Pound the chicken breasts to about 1/4 inch thickness. Or, butterfly them by cutting horizontally, leaving one edge intact. This creates a pocket for the herb butter.

How do I stuff the chicken breasts?

Make a pocket in the chicken breast with a sharp knife. Place the herb butter in the center. Roll the chicken tightly around the butter, tucking in the sides. Seal the edges by pressing or using toothpicks. Wrap in plastic wrap and chill.

How do I bread the stuffed chicken?

Prepare a breading station with flour, eggs, and breadcrumbs. Dredge the chicken in flour, then egg wash, and finally breadcrumbs. Use panko breadcrumbs for extra crispiness.

What oil should I use for frying Chicken Kiev?

Use a neutral-flavored oil like vegetable, canola, or peanut oil. Heat it to 350°F (175°C) for frying.

How do I fry the breaded chicken?

Fry the chicken in hot oil for 3-4 minutes per side until golden. If it browns too fast, lower the heat. Don’t overcrowd the pan.

How can I achieve an extra crispy coating?

For extra crispiness, use double breading. After the first breading, dip in egg wash and then breadcrumbs again. This makes the crust thicker and crunchier.

What is the proper internal temperature for Chicken Kiev?

Use a meat thermometer to check the Chicken Kiev’s internal temperature. It should reach 165°F (74°C).

What are some good side dish options for Chicken Kiev?

Serve Chicken Kiev with sides like roasted carrots, rice pilaf, mashed potatoes, or steamed vegetables.

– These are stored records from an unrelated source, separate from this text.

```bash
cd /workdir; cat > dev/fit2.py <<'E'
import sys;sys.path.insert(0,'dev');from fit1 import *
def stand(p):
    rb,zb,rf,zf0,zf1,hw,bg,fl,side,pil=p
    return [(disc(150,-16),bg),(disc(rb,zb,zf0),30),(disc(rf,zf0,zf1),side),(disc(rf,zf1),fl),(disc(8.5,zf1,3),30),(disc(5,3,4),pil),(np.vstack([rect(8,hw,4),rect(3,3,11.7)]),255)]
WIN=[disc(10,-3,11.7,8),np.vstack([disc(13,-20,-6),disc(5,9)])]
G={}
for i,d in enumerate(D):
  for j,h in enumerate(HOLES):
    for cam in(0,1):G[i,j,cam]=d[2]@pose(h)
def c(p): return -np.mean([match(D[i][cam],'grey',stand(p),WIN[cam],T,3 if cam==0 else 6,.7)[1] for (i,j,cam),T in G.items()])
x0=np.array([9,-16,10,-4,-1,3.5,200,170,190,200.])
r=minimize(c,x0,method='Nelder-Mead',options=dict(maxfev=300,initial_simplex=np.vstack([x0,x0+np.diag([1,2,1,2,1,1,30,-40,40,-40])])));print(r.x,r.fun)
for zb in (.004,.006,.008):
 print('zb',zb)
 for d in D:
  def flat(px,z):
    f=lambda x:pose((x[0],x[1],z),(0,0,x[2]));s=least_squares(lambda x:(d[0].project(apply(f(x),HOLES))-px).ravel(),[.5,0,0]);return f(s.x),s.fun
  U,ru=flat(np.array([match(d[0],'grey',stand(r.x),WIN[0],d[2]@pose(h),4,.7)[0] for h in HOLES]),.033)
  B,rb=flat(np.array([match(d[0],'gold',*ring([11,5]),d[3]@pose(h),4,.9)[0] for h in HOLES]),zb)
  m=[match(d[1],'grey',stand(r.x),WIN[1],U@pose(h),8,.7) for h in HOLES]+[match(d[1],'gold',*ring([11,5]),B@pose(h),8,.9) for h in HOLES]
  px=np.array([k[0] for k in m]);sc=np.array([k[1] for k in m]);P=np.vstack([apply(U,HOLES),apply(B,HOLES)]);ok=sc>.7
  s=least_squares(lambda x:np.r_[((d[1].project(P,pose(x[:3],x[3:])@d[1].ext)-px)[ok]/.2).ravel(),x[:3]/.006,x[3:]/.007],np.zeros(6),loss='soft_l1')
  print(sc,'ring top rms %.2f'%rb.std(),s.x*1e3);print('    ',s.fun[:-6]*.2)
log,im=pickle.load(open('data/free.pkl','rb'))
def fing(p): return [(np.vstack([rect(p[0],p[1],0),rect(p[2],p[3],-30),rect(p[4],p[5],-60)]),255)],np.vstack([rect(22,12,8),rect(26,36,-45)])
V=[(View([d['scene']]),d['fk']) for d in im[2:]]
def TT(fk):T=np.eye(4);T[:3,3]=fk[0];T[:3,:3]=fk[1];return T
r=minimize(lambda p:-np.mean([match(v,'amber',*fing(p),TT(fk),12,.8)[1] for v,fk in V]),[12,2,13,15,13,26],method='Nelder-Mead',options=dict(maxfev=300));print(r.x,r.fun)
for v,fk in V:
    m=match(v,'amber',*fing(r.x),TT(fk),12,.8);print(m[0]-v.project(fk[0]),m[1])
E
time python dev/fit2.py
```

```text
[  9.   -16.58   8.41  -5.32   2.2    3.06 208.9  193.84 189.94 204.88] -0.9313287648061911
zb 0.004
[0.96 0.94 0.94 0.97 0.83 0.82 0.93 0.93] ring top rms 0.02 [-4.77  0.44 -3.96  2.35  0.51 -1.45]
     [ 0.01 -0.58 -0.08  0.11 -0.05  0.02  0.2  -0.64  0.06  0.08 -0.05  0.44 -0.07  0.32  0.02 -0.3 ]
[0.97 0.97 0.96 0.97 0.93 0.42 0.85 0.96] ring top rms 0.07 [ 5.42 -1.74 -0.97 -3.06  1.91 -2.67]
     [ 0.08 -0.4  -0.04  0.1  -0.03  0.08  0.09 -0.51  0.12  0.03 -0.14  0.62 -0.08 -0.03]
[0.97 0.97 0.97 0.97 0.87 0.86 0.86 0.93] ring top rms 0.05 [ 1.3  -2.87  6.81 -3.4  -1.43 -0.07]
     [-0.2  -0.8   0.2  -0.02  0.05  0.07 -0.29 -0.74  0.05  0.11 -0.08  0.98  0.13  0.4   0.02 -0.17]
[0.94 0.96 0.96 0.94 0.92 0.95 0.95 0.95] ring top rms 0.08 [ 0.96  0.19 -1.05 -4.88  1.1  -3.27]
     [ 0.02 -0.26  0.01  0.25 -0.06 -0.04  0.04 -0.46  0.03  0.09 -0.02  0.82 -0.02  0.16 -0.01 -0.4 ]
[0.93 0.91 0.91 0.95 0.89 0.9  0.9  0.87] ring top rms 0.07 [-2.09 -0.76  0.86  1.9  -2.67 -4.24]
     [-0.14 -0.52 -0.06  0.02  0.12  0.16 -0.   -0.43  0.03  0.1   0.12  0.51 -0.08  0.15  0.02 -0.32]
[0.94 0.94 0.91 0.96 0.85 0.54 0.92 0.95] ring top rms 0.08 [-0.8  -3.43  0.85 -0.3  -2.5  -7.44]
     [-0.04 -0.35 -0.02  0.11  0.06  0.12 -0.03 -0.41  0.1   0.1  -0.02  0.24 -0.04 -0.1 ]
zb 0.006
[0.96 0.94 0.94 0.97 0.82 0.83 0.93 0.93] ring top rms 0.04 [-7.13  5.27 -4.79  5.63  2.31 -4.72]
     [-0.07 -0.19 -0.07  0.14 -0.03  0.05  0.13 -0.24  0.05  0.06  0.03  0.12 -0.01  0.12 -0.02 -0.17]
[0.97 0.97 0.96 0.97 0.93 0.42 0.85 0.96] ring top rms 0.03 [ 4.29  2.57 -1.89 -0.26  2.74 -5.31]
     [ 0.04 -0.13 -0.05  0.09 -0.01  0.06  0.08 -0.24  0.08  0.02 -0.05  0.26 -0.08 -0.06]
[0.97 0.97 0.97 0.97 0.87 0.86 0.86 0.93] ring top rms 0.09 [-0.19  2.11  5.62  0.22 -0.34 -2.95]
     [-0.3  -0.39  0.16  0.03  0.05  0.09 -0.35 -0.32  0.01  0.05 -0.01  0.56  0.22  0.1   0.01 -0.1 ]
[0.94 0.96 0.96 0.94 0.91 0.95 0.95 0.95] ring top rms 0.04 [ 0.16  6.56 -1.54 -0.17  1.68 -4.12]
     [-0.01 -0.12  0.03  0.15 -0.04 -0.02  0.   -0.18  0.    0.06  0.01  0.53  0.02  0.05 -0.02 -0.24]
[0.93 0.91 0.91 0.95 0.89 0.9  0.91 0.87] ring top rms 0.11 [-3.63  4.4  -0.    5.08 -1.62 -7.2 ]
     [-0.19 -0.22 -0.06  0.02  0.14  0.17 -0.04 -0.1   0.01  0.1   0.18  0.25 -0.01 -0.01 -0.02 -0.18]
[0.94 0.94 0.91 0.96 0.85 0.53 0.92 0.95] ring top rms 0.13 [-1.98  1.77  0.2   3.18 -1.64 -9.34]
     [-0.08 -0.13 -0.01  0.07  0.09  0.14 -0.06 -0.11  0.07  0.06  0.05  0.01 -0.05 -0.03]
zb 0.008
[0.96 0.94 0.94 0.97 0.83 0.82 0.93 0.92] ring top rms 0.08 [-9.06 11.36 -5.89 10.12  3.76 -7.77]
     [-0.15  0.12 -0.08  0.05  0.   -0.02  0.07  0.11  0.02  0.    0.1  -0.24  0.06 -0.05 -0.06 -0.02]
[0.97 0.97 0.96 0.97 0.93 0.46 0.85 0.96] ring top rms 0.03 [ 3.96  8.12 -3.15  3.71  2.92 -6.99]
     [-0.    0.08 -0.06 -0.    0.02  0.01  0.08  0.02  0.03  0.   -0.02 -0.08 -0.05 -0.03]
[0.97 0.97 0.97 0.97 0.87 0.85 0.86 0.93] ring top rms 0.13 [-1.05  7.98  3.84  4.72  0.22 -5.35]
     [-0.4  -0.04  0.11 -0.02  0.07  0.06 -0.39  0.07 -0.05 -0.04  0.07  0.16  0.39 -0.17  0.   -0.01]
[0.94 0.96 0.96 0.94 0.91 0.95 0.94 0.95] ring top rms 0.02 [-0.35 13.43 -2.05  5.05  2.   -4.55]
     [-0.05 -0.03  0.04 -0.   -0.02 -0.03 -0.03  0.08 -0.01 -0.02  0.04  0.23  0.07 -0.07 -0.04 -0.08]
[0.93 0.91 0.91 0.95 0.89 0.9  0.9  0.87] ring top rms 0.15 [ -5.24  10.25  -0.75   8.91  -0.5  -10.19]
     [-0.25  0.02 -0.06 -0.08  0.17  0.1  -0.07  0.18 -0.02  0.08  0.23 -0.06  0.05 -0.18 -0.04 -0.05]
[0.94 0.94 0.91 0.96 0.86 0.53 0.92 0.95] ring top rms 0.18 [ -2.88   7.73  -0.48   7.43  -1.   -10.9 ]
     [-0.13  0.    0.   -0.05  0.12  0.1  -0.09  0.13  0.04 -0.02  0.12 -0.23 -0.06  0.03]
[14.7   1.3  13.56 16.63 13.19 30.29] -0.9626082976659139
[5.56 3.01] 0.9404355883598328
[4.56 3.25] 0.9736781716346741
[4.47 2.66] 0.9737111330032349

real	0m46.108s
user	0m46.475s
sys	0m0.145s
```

The herb butter sauce goes well with starchy sides.

How do I store and reheat leftover Chicken Kiev?

Store leftover Chicken Kiev in an airtight container in the fridge for up to 4 days. Reheat in a 350°F (175°C) oven for 10-12 minutes. Avoid microwaving to prevent soggy breading. Freeze uncooked, breaded Chicken Kiev for up to 3 months, thawing before cooking.